К медальону капитан отнесся уже с пристальным, даже неприличным вниманием, разглядывая его так и сяк, и в конце концов совершенно убедился, что тут никакой подделки: вещица действительно осыпана бриллиантами и несет на себе портреты князя Бориса и княгини Ольги.
— Ах, какая прелесть! — восклицал Павел Прокопьевич, возвращая медальон княжне. — Бог вас упаси потерять это!

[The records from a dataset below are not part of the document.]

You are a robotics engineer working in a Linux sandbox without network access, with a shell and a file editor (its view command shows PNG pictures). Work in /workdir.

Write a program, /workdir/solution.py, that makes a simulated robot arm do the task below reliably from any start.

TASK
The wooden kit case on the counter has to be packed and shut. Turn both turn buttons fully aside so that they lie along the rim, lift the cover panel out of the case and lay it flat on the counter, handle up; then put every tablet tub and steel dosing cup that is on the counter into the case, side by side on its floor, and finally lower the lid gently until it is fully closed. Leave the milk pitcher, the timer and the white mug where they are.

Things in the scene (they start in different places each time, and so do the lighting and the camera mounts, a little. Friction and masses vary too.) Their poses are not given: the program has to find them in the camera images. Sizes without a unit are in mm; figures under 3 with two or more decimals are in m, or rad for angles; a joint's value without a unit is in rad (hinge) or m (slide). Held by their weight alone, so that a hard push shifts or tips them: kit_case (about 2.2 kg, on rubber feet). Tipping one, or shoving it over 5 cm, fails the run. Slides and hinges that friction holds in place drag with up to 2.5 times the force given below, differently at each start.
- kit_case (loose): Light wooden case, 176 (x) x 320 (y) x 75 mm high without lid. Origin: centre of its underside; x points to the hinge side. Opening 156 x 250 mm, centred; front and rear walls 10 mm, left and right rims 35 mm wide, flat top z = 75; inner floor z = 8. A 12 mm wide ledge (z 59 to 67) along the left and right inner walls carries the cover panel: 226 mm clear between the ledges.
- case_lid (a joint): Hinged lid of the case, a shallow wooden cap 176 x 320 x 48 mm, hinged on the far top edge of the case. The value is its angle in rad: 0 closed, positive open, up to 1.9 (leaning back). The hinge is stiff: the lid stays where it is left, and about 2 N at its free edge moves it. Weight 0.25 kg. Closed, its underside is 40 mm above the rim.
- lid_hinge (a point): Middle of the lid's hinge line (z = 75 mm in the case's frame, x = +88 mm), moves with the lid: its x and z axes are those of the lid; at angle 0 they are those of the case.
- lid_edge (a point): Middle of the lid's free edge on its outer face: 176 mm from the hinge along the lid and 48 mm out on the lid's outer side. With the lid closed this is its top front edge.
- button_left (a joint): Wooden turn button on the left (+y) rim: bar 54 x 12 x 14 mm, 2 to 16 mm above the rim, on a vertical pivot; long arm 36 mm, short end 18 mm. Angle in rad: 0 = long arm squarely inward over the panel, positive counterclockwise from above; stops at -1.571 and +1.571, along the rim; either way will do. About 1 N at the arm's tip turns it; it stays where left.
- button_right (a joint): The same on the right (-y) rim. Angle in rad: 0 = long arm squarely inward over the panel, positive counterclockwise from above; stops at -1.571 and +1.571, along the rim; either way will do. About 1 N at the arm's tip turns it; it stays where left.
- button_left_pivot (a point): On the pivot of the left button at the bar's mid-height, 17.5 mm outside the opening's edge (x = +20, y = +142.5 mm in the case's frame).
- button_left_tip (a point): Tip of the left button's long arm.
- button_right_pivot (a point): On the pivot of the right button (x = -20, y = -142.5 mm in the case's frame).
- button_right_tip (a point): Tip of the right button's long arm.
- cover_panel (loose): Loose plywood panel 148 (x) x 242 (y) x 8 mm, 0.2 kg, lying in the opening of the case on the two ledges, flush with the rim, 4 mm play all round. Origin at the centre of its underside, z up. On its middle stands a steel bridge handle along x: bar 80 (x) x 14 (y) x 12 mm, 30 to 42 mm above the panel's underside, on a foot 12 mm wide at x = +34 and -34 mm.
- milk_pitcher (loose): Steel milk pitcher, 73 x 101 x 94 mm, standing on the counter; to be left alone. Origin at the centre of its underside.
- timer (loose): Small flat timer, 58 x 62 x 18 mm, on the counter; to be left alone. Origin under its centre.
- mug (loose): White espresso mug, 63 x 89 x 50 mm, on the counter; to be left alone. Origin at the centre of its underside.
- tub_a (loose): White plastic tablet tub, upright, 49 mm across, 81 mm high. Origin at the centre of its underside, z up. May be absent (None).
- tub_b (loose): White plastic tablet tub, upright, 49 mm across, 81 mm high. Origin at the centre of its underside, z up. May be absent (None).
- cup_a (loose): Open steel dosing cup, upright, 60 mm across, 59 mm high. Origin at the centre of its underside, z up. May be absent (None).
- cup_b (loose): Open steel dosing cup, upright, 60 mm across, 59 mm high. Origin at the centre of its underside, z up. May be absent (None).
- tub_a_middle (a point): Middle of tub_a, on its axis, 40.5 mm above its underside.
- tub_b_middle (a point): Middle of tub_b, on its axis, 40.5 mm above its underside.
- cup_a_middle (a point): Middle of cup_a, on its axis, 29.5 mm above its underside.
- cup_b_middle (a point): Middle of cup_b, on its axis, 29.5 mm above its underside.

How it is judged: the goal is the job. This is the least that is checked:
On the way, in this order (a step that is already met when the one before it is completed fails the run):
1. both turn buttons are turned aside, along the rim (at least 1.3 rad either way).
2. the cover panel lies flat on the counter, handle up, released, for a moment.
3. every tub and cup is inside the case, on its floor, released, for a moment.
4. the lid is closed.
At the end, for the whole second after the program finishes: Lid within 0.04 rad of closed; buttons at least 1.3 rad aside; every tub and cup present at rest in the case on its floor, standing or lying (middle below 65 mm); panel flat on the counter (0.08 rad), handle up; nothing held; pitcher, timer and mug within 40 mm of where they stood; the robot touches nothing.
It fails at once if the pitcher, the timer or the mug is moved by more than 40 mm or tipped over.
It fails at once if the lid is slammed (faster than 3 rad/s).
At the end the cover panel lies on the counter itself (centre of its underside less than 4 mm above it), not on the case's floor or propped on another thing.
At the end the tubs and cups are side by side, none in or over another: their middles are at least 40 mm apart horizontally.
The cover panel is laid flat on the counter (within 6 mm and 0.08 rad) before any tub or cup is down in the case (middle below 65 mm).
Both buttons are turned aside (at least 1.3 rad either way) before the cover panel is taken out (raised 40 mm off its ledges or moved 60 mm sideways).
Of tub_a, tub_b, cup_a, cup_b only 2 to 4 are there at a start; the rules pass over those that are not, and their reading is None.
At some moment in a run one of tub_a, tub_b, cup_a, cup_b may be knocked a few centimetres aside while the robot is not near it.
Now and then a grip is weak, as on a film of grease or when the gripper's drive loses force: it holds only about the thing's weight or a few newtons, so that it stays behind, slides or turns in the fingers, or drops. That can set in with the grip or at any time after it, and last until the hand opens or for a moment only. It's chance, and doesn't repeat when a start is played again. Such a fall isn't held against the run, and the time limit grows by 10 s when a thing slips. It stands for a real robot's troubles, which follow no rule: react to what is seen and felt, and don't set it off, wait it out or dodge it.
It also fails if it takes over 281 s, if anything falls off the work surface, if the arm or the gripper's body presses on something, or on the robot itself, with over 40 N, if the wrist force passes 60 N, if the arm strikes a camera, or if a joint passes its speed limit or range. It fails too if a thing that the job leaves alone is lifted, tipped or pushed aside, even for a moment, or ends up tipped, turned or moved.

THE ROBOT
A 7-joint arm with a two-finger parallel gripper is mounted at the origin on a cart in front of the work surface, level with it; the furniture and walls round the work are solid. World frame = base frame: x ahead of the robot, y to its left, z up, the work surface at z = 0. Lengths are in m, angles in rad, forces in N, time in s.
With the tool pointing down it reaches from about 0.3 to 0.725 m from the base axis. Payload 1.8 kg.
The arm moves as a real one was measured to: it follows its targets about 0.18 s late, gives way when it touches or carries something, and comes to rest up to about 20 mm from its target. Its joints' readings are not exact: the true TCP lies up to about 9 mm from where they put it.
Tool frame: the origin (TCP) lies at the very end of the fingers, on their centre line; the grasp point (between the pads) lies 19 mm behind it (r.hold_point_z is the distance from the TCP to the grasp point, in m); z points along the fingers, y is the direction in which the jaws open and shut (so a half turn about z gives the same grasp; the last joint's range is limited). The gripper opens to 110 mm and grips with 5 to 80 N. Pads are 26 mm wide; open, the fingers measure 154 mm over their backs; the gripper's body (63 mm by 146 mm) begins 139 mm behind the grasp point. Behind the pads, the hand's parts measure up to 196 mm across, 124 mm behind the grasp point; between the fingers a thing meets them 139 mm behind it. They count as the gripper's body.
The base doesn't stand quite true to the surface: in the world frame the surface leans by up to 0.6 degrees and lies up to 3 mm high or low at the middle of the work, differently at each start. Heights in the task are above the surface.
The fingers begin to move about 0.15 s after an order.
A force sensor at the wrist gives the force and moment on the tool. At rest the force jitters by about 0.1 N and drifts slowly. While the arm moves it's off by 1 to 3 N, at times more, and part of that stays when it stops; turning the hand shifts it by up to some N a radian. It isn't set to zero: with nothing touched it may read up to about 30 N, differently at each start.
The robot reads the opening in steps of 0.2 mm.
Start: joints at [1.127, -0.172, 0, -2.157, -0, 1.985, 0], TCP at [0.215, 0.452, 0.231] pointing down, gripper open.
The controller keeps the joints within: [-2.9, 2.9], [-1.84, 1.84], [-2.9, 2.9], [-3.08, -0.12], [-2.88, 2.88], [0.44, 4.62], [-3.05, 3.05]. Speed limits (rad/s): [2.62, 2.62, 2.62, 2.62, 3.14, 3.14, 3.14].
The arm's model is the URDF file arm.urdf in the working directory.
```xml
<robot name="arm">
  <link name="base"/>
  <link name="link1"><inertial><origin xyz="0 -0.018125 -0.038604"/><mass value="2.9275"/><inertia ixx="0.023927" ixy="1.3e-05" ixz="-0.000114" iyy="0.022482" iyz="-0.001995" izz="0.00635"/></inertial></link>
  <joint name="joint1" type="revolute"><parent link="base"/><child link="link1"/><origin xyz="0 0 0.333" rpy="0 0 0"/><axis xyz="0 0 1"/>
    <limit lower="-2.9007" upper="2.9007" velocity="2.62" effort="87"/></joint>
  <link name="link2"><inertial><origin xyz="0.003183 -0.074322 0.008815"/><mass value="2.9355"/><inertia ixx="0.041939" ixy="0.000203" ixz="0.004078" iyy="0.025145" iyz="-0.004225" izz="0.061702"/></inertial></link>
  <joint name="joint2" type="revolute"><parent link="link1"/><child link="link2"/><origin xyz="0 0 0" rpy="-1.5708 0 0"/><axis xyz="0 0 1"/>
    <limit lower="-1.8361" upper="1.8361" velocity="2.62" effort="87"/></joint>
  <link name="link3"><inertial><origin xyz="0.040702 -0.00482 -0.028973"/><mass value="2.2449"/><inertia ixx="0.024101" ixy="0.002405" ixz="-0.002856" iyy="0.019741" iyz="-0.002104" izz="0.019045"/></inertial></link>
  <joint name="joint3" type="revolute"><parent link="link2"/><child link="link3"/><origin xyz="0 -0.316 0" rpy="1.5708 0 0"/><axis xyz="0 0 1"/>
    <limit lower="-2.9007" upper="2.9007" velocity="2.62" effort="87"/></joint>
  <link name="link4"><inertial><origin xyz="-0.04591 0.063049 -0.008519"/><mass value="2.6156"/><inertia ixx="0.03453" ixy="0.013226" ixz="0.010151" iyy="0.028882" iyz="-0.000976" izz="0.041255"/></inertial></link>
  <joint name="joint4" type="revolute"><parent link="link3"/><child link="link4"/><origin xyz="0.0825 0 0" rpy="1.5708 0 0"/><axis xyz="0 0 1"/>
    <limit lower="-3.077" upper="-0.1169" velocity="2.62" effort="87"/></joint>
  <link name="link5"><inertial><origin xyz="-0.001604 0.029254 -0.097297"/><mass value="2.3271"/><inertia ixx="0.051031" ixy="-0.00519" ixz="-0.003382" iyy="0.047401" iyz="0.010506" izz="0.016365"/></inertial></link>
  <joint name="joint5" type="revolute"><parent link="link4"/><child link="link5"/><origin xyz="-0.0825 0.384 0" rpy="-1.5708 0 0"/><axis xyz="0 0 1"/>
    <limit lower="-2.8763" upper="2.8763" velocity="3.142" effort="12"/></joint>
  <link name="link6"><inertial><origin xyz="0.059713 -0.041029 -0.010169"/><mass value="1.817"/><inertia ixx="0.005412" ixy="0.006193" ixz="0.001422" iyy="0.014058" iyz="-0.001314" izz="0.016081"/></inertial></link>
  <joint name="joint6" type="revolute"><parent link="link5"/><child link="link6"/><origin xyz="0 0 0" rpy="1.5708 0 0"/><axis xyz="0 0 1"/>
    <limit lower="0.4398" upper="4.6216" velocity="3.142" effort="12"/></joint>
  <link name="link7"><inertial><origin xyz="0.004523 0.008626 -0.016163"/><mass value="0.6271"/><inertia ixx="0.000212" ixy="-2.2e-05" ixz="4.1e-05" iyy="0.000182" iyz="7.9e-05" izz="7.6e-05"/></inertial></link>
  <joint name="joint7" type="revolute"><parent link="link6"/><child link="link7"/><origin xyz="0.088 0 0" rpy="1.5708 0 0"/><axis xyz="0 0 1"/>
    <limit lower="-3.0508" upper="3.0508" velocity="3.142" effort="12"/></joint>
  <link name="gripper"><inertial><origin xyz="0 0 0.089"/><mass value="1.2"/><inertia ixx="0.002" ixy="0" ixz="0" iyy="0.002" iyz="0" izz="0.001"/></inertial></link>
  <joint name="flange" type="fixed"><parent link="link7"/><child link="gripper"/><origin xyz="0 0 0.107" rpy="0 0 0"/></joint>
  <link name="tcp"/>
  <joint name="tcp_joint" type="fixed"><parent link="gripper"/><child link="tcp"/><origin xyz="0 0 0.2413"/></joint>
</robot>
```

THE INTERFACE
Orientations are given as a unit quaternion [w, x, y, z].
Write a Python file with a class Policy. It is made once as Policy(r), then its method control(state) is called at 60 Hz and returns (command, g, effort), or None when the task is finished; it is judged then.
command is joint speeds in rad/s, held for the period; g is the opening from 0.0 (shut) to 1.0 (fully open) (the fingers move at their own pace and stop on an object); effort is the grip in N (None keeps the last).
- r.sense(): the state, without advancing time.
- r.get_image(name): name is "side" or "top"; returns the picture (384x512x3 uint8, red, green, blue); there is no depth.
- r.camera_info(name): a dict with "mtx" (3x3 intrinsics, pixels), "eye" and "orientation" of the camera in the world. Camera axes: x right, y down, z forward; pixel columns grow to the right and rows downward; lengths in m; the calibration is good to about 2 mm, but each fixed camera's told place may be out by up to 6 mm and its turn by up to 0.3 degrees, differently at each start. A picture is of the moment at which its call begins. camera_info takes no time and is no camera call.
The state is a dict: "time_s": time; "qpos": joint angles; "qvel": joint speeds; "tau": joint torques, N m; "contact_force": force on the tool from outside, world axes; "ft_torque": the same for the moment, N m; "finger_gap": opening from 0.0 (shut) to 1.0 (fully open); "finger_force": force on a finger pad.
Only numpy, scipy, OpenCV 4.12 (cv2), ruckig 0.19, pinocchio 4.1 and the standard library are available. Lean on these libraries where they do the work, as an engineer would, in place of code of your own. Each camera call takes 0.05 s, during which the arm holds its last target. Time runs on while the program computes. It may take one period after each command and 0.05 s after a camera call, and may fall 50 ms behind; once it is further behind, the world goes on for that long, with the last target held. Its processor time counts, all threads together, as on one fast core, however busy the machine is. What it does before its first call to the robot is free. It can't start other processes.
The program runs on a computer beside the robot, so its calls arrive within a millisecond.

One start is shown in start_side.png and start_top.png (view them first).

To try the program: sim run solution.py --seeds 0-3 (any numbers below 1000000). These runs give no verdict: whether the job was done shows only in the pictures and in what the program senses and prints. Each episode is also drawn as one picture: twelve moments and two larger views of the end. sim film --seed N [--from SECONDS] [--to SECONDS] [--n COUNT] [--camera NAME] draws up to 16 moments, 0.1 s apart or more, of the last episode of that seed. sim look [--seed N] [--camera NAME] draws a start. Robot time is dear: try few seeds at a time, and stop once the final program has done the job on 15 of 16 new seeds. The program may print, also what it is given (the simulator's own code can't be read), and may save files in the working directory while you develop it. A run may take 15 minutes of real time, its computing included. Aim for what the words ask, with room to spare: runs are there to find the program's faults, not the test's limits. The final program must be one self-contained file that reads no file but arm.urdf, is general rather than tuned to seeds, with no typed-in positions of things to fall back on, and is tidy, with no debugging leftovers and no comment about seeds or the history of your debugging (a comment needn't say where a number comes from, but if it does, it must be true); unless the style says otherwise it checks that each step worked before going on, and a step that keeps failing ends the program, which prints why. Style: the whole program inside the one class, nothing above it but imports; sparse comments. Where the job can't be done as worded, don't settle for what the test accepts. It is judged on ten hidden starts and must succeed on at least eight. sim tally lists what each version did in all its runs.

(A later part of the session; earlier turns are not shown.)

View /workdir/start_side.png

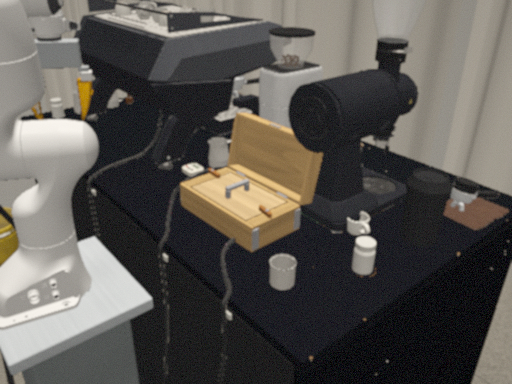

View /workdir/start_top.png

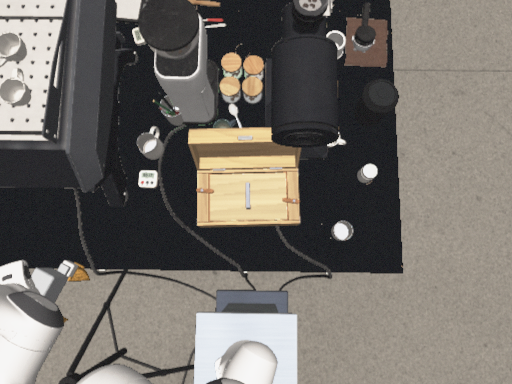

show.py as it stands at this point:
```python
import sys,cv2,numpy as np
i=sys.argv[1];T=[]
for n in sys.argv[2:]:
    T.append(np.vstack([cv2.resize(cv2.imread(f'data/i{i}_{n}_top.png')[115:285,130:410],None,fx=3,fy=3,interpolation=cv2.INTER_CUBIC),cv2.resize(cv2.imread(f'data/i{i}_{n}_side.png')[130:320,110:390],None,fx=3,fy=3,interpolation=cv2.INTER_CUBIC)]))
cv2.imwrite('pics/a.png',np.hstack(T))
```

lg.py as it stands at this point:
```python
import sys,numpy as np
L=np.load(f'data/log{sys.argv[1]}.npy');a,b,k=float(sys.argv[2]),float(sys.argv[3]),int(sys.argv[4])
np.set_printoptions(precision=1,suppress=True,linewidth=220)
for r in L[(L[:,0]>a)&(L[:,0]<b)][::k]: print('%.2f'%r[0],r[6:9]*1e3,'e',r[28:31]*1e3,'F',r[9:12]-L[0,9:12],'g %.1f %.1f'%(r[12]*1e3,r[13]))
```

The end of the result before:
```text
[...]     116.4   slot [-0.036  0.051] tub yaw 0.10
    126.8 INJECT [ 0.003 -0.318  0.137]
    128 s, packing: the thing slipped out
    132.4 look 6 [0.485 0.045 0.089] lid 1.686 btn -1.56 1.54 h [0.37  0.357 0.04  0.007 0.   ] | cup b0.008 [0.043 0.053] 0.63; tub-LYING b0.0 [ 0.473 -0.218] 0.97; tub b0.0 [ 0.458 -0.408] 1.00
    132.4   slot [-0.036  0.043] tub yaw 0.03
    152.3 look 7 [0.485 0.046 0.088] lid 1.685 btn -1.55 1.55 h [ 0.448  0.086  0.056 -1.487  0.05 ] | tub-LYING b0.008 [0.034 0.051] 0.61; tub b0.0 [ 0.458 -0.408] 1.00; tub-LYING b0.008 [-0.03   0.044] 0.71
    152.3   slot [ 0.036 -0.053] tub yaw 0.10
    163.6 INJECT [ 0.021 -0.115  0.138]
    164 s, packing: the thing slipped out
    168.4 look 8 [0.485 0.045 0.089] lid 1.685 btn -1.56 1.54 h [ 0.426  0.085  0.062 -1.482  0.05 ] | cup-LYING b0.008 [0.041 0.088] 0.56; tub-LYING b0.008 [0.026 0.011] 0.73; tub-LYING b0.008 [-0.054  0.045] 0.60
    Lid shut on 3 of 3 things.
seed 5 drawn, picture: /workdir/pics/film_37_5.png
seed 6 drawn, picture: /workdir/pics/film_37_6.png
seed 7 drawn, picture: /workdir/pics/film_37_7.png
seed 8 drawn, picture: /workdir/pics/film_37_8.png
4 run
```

Но, конечно же, не справка и не медальон утвердили Гримилова во мнении, что перед ним юная княжна Урусова. Употребляя самые ласковые, почти кошачьи ноты своего голоса, ахая и всплескивая руками, Павел Прокопьевич выспрашивал Юлию, как выглядит их поместье, что сохранилось в саду при доме. («Ах, да, да, у вас нет никакого сада, это я спутал, прошу покорно меня простить!») Потом он, ссылаясь на свою худую память, любопытствовал, сколько верст от поместья до ближайшей станции железной дороги и как она именуется, эта станция, — «не гневайтесь великодушно!».
Княжна отвечала с уверенностью, вполне точно, приводила множество деталей, из которых следовало: она та, за кого себя выдает.
Тогда Павел Прокопьевич вздохнул облегченно и глубоко, как это делают коровы в ночном хлеву, переваривая жвачку.
Придя к решению, что Юлия — это Юлия, Гримилов бросился в омут любовных глубин с княжной, правда, пока еще в собственном воображении. Впрочем, он надеялся на лучшее, хотя эта надежда и не была слишком тверда.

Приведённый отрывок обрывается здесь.